From collection Place

"During the fall of 1878 and the winter of 1879, the Dorr family was very involved in the building of their country home on a dramatic clifftop site in Bar Harbor. Their expansive property faced northeast to the mainland Gouldsboro Hills, across the long reach of upper Frenchman Bay. They would call their estate "Oldfarm," recalling its heritage as an old farm during the area's agricultural heyday...
"Of the architects who had submitted plans to Charles Dorr while they were abroad, Henry Richards, a son-in-law of Julia Ward Howe, was selected.... Eager to extend his limited success as a Boston architect, Richards began working closely with the Dorr family to execute his design of a large Queen Anne Shingle-style residence. The shingles, hewn from California redwood, harmonized with the warm, reddish-pink, two-foot-thick granite foundation.

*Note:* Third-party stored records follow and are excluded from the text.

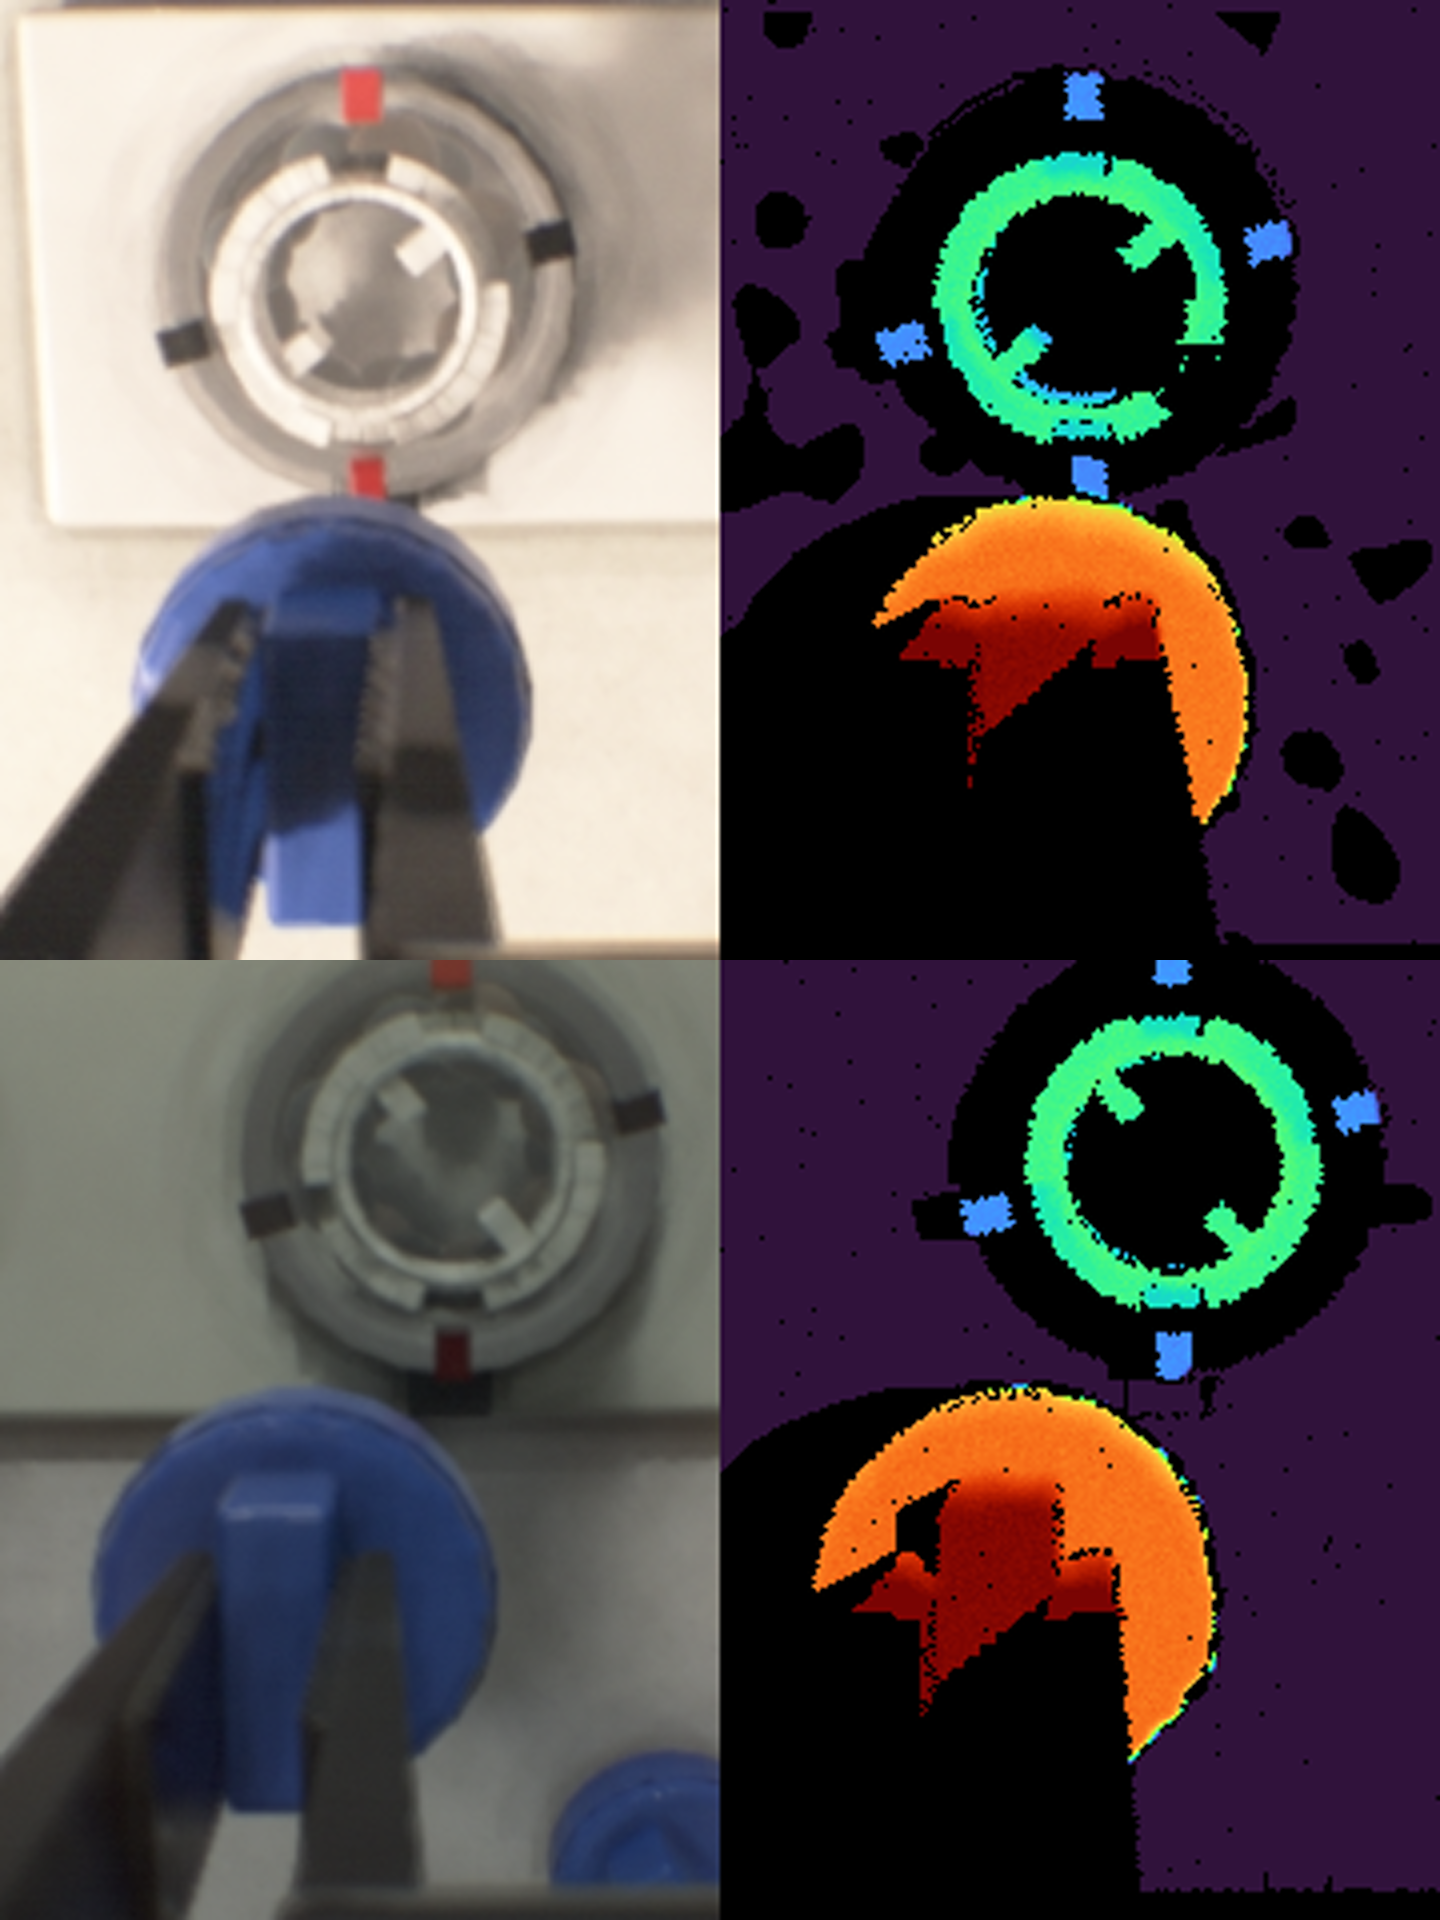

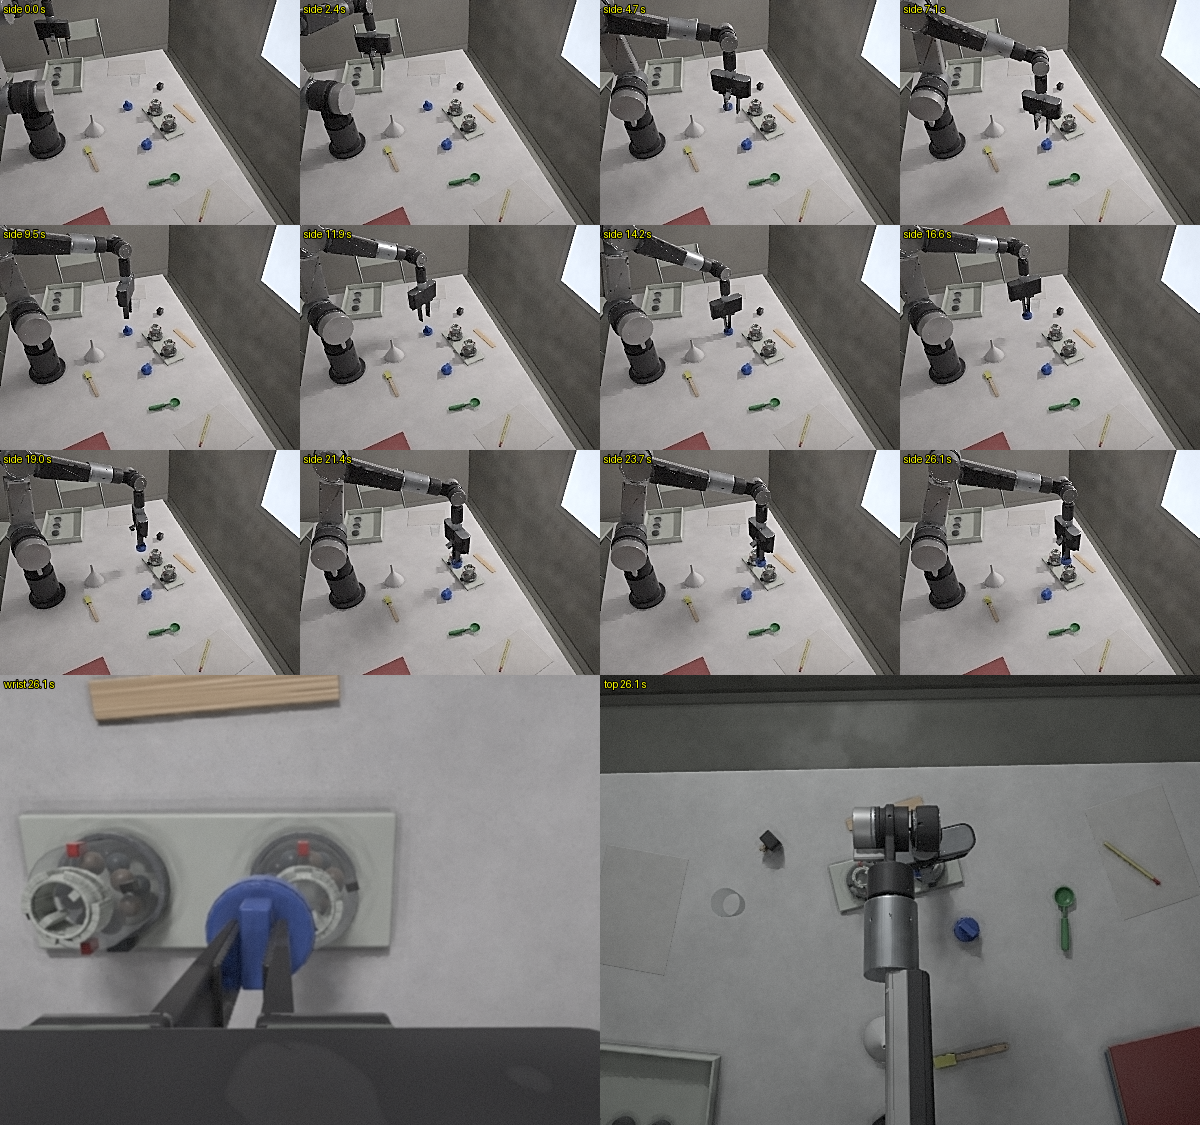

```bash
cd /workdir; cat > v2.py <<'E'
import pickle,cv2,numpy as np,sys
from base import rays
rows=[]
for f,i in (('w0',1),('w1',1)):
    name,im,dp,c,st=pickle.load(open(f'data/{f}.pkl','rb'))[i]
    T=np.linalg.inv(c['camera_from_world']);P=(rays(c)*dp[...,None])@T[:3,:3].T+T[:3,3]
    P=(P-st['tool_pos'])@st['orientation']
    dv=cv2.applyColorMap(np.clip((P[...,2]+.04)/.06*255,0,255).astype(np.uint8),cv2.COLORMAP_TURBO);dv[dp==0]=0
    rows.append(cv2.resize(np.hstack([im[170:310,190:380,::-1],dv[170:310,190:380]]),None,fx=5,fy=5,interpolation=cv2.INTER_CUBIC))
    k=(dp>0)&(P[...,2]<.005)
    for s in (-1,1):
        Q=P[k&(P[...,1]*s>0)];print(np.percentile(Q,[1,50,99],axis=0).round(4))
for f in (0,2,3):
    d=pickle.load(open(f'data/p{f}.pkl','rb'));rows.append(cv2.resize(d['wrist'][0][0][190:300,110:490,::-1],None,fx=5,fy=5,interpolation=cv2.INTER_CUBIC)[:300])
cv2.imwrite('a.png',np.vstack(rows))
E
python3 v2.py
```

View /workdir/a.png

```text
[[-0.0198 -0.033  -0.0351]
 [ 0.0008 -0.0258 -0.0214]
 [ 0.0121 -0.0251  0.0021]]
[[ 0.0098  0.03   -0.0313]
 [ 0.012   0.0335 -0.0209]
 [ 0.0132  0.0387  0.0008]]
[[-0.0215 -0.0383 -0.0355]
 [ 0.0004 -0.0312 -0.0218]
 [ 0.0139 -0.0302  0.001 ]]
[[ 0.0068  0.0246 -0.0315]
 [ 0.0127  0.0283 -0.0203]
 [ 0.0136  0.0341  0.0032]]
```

"The foundation, one hundred and thirty-two by fifty-two feet, supported a year-round residence of eleven thousand square feet. The first and second floors--of oak, birch, and maple--contained more than a dozed rooms for family and servants, including six bathrooms. The drawing room, den, library, dinning room, and bedrooms were outfitted with new furnishings and and familiar pieces from their Boston residence.... George Dorr's third-floor Sea Room contained, in more than five hundred square feet, a huge fireplace a large window seat, full-length bookshelves, and small swinging windows that opened to the landscape and seascape.... Within ten years the house would be electrified, easing the visual strain of late-night reading; town water and telephone service were added to keep abreast of the times" (Epp, Ronald H. Creating Acadia National Park: The Biography of George Bucknam Dorr. [Bar Harbor, ME, Friends of Acadia] 2016).
The residence and outbuildings were demolished by the National Park Service around 1950, following Dorr's death in 1944. Trails and a small parking area are maintained by the NPS on the shore property.